On the other hand, he underscored the rapprochement with the long-standing ideological enemy and quoted Barack Obama, who supports the lifting of a blockade that has been softened through executive measures.
“The re-establishment of diplomatic relations between Cuba and the United States, the reopening of embassies and the policy changes that President Barack Obama has announced vis-à-vis our country constitute an important step,” he declared.
Tomorrow, September 28, Castro will speak a few hours after Obama takes the floor of the UN General Assembly. Then, according to the White House, the two leaders will meet face-to-face on Tuesday, the first time since the historical meeting in April at the Summit of the Americas in Panama. Last week, the two leaders spoke over the phone prior to Pope Francis’ visit to the two countries.
“President Raul Castro is going to reaffirm Cuba’s long-standing foreign policy commitments during his speech and no one should expect him to embrace a world order led by the United States or the power of the market economy system,” Cuban political analyst and assistant professor at the University of New York Arturo Lopez-Levy told DPA in connection with the speech.
On Saturday, the socialist leader called on nations to “change the prevailing international economic order.”
“But we’re going to see less confrontation in terms of how he portrays the United States’ role in the world,” Lopez-Levy added.

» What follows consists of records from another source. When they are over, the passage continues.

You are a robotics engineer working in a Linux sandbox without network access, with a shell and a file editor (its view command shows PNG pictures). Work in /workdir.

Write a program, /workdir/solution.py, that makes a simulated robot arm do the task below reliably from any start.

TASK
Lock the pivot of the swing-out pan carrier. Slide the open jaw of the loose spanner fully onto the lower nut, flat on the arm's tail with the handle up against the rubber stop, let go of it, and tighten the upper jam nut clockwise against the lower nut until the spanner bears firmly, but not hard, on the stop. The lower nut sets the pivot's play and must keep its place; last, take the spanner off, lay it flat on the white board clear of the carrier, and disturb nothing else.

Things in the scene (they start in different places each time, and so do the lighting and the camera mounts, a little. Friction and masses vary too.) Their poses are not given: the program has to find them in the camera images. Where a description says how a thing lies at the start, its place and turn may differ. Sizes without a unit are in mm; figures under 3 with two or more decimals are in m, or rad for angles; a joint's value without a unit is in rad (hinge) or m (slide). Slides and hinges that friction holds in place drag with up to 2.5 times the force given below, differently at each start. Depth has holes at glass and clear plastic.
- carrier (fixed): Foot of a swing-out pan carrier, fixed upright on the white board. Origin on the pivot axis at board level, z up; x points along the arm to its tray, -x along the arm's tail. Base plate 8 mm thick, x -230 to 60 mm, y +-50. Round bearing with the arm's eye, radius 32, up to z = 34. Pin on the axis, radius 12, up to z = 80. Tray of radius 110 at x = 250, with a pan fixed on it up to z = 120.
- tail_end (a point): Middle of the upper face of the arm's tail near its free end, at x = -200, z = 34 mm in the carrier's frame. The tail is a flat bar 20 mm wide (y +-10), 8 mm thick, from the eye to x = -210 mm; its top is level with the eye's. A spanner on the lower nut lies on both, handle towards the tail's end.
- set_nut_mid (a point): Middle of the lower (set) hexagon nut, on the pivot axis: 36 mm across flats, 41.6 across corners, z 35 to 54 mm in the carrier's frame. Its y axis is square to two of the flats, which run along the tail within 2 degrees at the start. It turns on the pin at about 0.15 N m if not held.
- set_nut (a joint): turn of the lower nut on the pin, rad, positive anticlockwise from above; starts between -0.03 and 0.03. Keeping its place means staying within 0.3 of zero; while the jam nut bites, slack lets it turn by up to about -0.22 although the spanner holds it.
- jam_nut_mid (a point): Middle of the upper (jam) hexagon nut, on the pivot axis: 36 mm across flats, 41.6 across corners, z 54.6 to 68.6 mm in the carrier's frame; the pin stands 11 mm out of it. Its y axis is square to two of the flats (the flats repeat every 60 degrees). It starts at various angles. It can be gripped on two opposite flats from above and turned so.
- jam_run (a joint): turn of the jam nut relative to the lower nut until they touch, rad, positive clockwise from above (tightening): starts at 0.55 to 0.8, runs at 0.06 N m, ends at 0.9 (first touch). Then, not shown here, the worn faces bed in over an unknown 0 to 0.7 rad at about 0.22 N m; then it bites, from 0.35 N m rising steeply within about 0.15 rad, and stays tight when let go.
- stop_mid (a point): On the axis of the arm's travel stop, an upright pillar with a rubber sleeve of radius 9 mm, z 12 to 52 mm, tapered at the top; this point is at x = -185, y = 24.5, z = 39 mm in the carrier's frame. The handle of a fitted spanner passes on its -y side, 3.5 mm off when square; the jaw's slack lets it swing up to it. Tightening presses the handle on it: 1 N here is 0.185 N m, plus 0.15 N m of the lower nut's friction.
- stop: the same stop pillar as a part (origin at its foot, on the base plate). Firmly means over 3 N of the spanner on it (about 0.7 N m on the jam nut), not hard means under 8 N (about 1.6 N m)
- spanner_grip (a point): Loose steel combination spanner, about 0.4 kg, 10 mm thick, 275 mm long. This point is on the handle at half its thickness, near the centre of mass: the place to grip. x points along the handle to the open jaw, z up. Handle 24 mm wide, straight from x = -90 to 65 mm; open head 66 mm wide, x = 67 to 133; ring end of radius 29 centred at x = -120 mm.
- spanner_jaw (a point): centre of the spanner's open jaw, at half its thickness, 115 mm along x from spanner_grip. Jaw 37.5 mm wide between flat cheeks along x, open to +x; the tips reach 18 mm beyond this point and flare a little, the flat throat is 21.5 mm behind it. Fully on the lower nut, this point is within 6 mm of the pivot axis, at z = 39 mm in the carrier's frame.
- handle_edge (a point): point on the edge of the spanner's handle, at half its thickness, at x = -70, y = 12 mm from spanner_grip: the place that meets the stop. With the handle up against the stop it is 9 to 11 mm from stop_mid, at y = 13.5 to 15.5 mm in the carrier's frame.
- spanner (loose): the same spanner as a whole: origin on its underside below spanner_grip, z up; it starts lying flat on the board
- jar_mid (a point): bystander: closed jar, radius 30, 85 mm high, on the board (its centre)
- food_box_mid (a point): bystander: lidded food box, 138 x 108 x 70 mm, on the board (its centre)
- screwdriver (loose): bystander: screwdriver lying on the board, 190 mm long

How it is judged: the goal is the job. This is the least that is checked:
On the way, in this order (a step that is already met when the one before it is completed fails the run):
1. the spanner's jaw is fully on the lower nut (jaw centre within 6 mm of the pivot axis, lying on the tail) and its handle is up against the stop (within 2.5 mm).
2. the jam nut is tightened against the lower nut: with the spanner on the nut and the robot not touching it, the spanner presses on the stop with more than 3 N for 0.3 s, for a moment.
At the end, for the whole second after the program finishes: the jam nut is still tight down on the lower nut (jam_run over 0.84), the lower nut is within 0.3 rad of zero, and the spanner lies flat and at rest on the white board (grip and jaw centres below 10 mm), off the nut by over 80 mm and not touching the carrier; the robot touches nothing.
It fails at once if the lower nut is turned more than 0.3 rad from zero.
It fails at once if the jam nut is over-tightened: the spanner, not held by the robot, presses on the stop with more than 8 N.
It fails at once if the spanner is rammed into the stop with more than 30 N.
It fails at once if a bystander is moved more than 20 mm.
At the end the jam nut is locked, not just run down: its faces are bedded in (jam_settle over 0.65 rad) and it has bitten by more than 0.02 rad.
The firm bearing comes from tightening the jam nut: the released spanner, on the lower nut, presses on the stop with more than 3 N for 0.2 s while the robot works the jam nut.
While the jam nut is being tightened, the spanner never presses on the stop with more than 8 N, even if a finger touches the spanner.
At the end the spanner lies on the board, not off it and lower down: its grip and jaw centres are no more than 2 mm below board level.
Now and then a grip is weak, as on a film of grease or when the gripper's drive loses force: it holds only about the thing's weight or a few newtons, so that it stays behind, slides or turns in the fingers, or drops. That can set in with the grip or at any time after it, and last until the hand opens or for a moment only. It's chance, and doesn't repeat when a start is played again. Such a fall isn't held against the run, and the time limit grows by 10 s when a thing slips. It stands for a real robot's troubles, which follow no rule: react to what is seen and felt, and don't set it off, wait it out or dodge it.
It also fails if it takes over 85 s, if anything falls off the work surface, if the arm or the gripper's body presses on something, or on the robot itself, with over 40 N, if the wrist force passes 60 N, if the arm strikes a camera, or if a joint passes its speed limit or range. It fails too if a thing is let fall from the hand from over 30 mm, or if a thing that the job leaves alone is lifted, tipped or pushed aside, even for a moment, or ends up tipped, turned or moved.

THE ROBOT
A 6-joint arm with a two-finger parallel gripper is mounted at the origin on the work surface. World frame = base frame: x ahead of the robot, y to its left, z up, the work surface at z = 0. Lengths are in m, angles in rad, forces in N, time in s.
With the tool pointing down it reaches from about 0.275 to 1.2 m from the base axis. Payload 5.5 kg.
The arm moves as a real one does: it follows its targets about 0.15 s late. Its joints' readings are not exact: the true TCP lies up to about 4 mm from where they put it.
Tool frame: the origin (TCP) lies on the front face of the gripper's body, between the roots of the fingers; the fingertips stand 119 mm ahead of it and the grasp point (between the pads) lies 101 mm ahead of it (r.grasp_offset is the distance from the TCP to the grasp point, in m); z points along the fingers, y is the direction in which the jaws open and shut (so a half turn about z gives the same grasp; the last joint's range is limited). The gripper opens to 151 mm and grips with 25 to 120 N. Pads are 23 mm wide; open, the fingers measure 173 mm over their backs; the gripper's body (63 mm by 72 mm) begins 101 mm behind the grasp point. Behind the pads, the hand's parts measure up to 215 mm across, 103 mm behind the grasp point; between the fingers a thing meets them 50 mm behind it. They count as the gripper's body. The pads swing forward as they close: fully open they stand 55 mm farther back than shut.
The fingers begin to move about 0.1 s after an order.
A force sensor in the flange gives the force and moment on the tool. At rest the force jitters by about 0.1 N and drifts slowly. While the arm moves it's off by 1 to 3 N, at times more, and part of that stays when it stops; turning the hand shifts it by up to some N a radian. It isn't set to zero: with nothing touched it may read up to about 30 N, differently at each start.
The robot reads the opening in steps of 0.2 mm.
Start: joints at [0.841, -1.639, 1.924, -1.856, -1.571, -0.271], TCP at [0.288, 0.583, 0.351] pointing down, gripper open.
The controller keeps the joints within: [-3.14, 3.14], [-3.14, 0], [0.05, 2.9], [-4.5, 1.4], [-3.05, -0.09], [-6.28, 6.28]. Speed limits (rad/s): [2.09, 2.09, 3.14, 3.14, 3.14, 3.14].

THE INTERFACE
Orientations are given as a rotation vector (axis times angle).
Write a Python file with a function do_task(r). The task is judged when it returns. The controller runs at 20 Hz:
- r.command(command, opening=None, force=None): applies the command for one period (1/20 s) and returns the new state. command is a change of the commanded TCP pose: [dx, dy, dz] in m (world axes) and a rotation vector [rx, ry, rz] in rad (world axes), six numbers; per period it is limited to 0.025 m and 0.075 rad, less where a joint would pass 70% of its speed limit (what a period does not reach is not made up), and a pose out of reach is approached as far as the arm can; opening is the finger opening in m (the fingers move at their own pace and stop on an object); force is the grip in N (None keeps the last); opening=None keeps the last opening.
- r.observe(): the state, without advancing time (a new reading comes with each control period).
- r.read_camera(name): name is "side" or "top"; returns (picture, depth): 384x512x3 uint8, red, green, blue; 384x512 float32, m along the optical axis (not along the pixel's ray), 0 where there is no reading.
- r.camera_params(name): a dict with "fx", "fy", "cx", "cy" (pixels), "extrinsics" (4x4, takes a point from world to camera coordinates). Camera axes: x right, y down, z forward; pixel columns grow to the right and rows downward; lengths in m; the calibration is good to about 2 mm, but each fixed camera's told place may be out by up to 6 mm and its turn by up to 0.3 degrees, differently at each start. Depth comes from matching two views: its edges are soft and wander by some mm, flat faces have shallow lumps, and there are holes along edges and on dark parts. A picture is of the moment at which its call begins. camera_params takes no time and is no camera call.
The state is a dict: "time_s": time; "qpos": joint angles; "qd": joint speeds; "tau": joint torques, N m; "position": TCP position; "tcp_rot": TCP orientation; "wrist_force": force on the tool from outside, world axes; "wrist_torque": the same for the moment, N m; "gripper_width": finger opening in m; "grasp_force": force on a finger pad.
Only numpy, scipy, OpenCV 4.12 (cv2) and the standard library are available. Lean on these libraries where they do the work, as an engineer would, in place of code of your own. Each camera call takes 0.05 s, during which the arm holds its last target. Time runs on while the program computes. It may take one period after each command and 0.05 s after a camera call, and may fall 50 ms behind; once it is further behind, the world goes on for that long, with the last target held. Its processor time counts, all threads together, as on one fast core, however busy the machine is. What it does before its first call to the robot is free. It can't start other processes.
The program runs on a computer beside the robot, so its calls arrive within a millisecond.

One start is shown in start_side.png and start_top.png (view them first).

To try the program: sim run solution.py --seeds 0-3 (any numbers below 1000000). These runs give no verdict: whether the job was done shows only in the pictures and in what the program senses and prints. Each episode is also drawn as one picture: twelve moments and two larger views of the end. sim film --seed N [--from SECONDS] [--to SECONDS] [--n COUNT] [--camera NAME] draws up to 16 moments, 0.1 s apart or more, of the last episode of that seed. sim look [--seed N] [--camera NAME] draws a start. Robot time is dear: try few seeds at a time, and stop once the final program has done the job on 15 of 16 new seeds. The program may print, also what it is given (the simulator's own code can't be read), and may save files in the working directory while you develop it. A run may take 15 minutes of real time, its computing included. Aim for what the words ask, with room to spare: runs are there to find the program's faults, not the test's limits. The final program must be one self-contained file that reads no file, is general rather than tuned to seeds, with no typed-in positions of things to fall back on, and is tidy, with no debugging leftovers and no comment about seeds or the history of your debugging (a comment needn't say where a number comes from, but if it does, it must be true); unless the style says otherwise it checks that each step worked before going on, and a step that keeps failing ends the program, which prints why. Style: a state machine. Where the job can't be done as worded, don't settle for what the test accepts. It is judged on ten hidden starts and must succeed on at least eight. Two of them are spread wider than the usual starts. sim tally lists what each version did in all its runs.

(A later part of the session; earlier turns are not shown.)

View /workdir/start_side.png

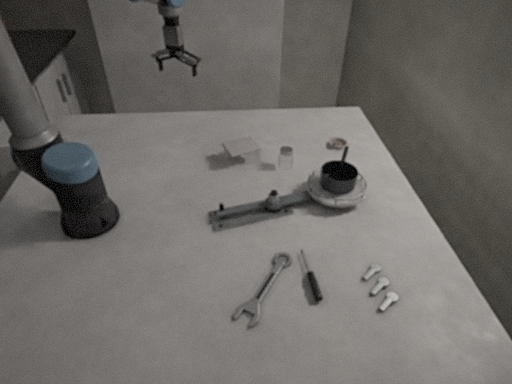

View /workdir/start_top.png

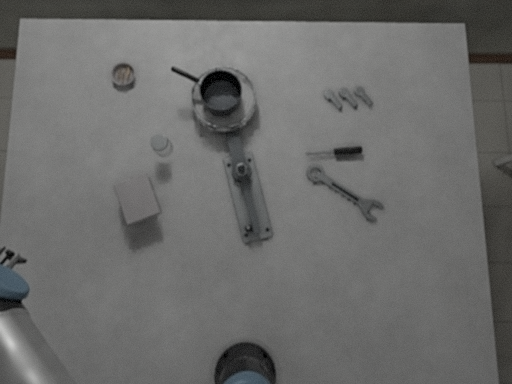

Since Fidel Castro’s 2000 speech, no Cuban president had spoken before the UN General Assembly. “It’s a positive step, for it marks the return to a forum in which only countries like North Korea or Syria do not participate,” Shifter said with respect to the diplomatic gesture.
The times are changing. Ideologies survive, but the enemy is less so. “Imperialism is going to be framed as somewhat less imperialistic,” Lopez-Levy pointed out.
People also change. Fidel was different than Raul Castro, who maintains a “pragmatic kind of leadership,” the political analyst affirmed.
Though it isn’t likely to last four hours, the speech won’t be a brief remark like Saturday’s – that was just a glimpse at what’s to come. “Given the importance of the event and Cuba’s habit, I would not expect a short speech,” Shifter stated.